Hablando del personalismo de Juan Pablo II, ha escrito Juan Manuel Burgos: «Si los hombres entienden qué es el bien y qué es el mal se debe exclusivamente a que lo han experimentado interiormente. Aquí es donde se encuentra el origen de la ética, lo que supone, en términos de teoría de las ciencias, que es sustancialmente autónoma con respecto a cualquier otra ciencia (y a la metafísica, en particular) ya que no toma de ninguna sus contenidos sino de una experiencia antropológica originaria». Esta filosofía personalista puede ser la aportación que se espera para construir una sociedad nueva que respete a todos.
«El personalismo surgió en la Europa de entreguerras con el objetivo de ofrecer una alternativa a las dos corrientes socio-culturales dominantes del momento: el individualismo y el colectivismo.
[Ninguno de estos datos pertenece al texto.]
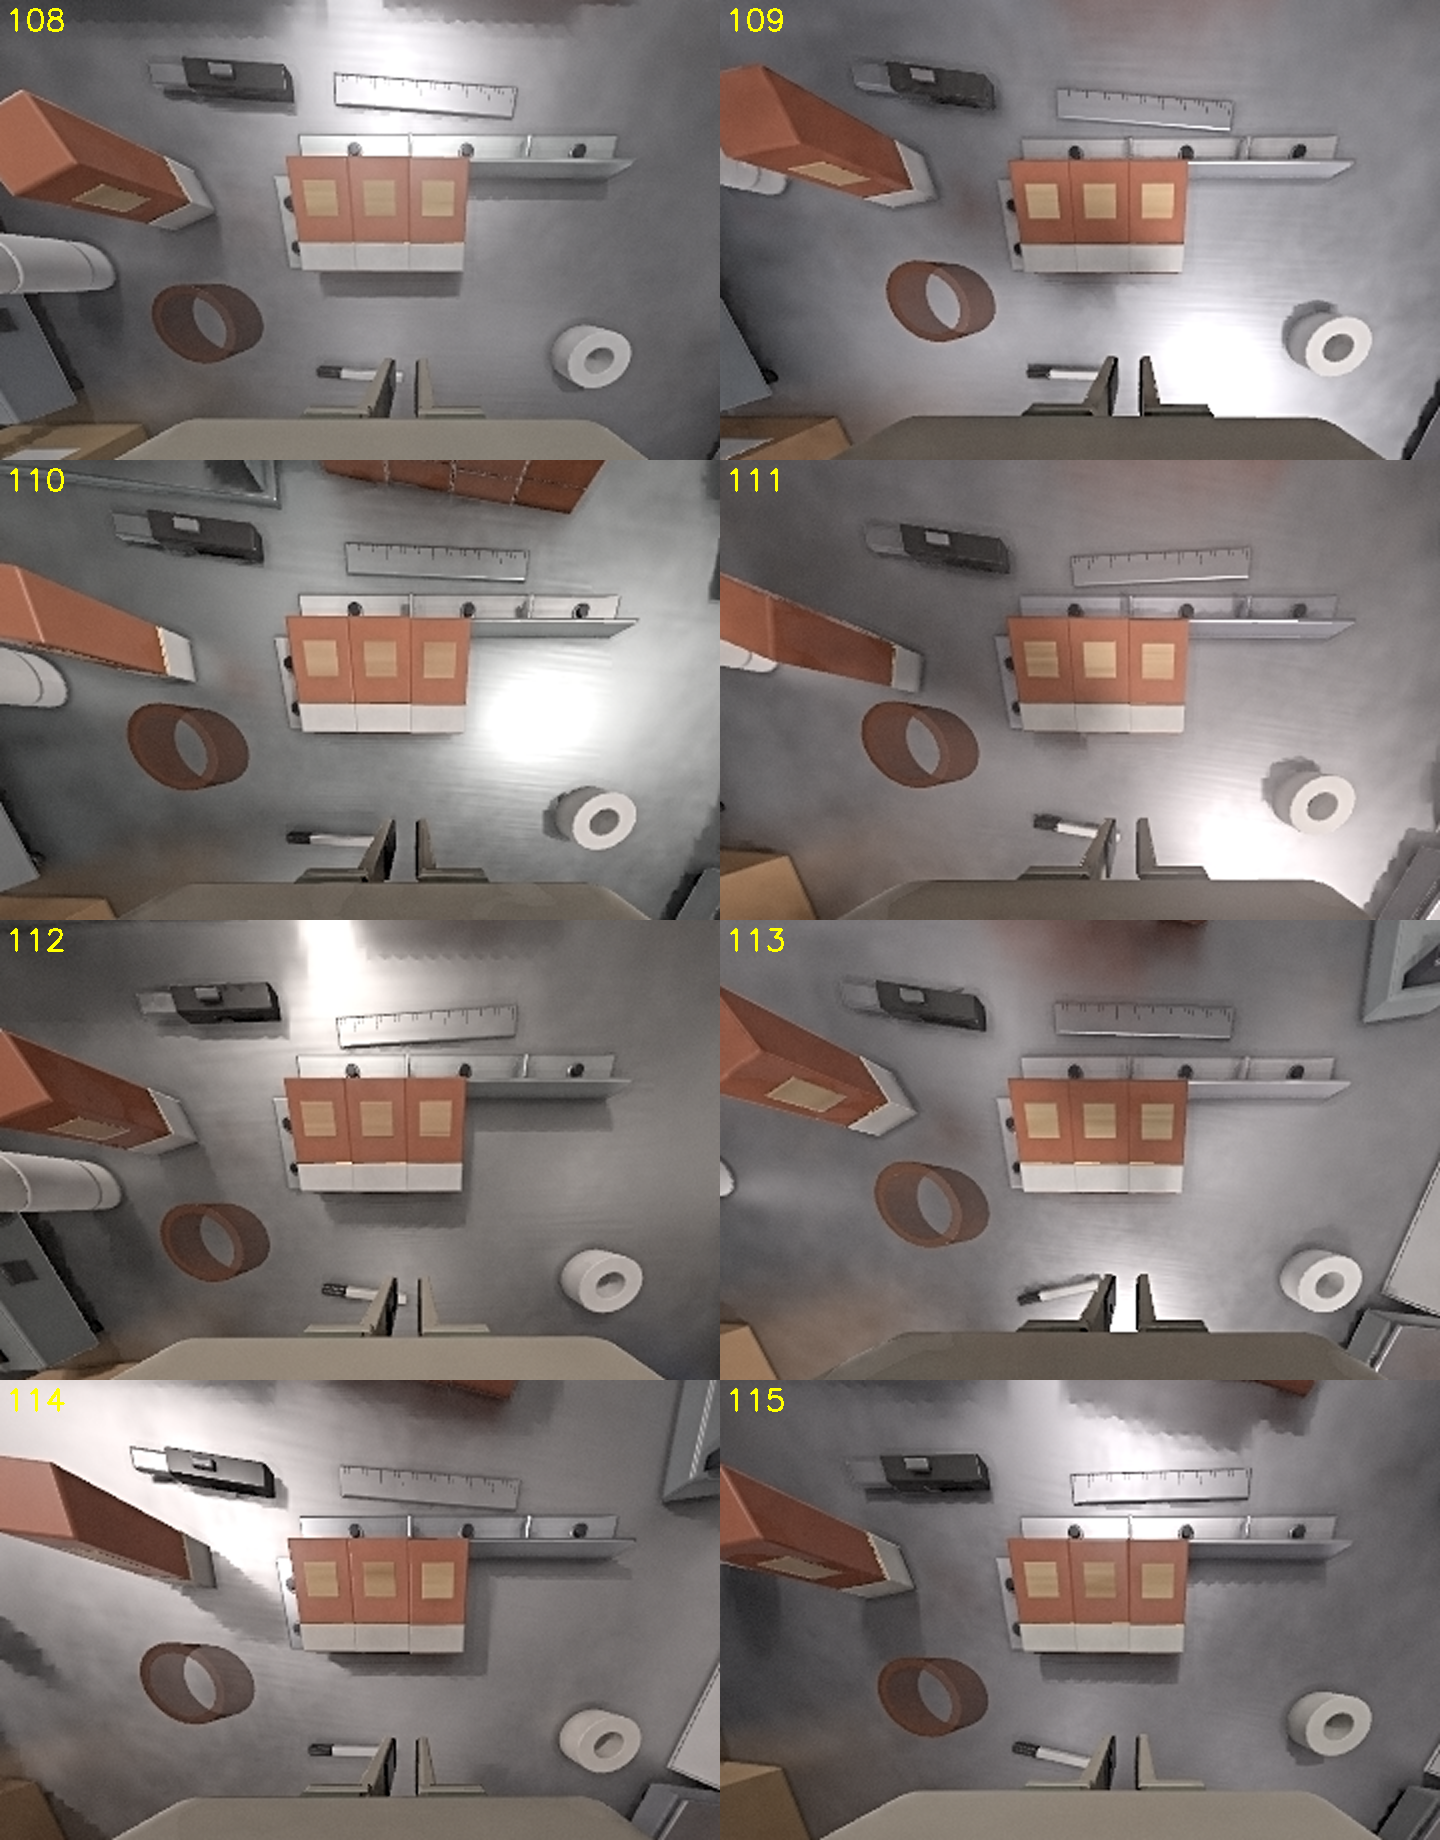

Frente al primero, que exaltaba a un individuo autónomo y egocéntrico, remarcó la necesidad de la relación interpersonal y de la solidaridad; y frente al segundo, que supeditaba el valor de la persona a su adhesión a proyectos colectivos como el triunfo de una raza o la revolución, el valor absoluto de cada persona independientemente de sus cualidades» (Revista Española de Personalismo).
De cara a una sociedad y unos estados vacíos de ideales, es necesario recuperar la ilusión de ser personas con la dignidad que nos corresponde, lo que probablemente sólo es posible restaurando la verdad sobre el hombre. Cualquier otra cosa sería comenzar la casa —también la economía— por el tejado. Juan Pablo II subrayó la primacía del hombre sobre los medios de producción, la primacía del trabajo sobre el capital y la primacía de la ética sobre la técnica. En el centro está la dignidad del hombre, que es siempre un fin y jamás un medio. Acierta Hernández-Gil al apelar a la razón.